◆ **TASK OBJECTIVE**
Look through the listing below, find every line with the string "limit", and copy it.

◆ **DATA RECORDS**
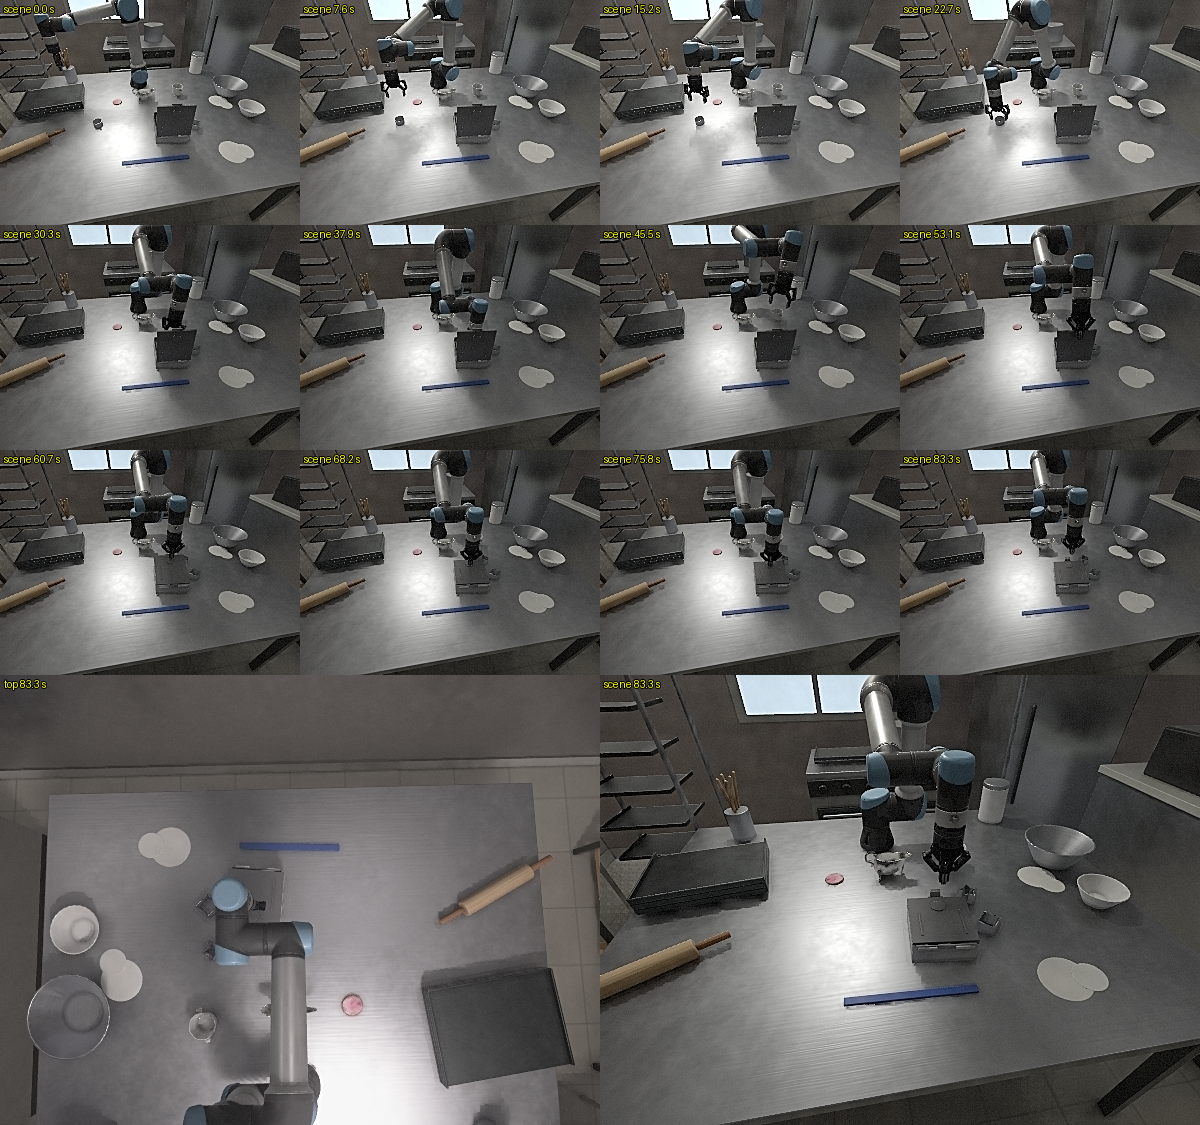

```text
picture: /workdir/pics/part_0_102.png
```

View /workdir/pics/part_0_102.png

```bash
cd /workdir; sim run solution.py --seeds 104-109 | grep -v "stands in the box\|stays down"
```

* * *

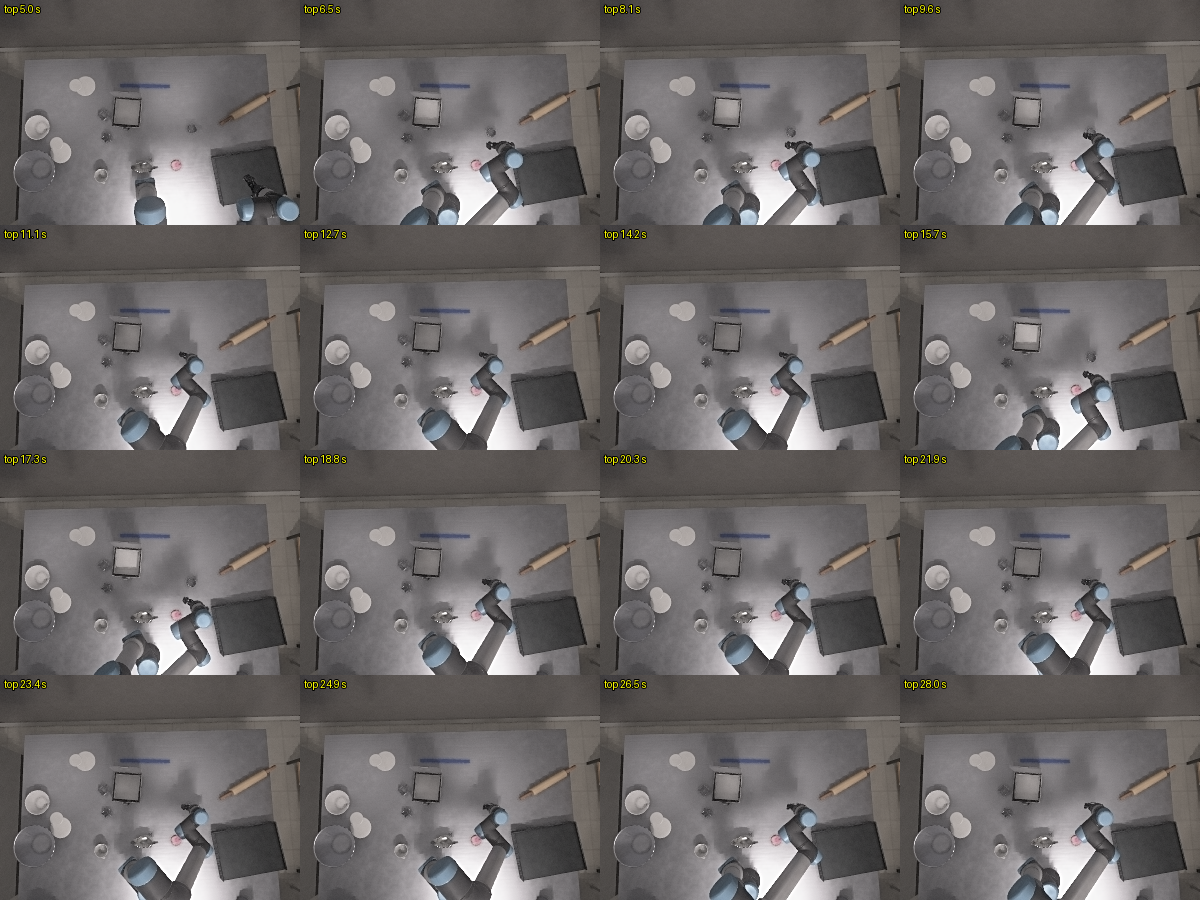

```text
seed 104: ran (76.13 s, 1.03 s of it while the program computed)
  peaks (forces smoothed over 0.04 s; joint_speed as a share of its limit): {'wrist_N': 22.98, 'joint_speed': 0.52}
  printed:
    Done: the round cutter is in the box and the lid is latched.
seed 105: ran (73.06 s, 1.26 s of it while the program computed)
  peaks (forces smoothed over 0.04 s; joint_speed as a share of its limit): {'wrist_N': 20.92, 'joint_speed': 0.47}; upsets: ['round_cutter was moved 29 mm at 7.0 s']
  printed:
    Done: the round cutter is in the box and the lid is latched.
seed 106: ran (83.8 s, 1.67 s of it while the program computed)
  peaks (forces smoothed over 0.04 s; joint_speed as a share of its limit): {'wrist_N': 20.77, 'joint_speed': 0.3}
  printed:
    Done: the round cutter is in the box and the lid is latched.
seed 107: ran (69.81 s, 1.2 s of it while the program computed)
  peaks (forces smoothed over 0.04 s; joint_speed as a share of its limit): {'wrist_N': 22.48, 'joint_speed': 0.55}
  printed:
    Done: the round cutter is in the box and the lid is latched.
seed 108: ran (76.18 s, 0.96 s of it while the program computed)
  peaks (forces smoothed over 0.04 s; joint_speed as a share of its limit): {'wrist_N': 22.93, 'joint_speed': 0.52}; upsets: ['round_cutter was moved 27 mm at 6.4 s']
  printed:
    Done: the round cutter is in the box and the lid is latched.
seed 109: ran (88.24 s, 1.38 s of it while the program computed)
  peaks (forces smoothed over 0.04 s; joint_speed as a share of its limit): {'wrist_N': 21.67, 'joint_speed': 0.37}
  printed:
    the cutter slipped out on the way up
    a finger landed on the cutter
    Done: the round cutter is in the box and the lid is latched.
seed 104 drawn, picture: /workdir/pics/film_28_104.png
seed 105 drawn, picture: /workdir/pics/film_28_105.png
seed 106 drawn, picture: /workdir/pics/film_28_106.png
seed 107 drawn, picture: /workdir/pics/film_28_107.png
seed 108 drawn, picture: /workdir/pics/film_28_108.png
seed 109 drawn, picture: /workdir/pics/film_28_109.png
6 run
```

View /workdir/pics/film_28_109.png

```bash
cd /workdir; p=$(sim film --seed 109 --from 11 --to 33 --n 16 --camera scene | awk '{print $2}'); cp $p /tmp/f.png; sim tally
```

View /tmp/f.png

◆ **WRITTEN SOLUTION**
  peaks (forces smoothed over 0.04 s; joint_speed as a share of its limit): {'wrist_N': 22.98, 'joint_speed': 0.52}
  peaks (forces smoothed over 0.04 s; joint_speed as a share of its limit): {'wrist_N': 20.92, 'joint_speed': 0.47}; upsets: ['round_cutter was moved 29 mm at 7.0 s']
  peaks (forces smoothed over 0.04 s; joint_speed as a share of its limit): {'wrist_N': 20.77, 'joint_speed': 0.3}
  peaks (forces smoothed over 0.04 s; joint_speed as a share of its limit): {'wrist_N': 22.48, 'joint_speed': 0.55}
  peaks (forces smoothed over 0.04 s; joint_speed as a share of its limit): {'wrist_N': 22.93, 'joint_speed': 0.52}; upsets: ['round_cutter was moved 27 mm at 6.4 s']
  peaks (forces smoothed over 0.04 s; joint_speed as a share of its limit): {'wrist_N': 21.67, 'joint_speed': 0.37}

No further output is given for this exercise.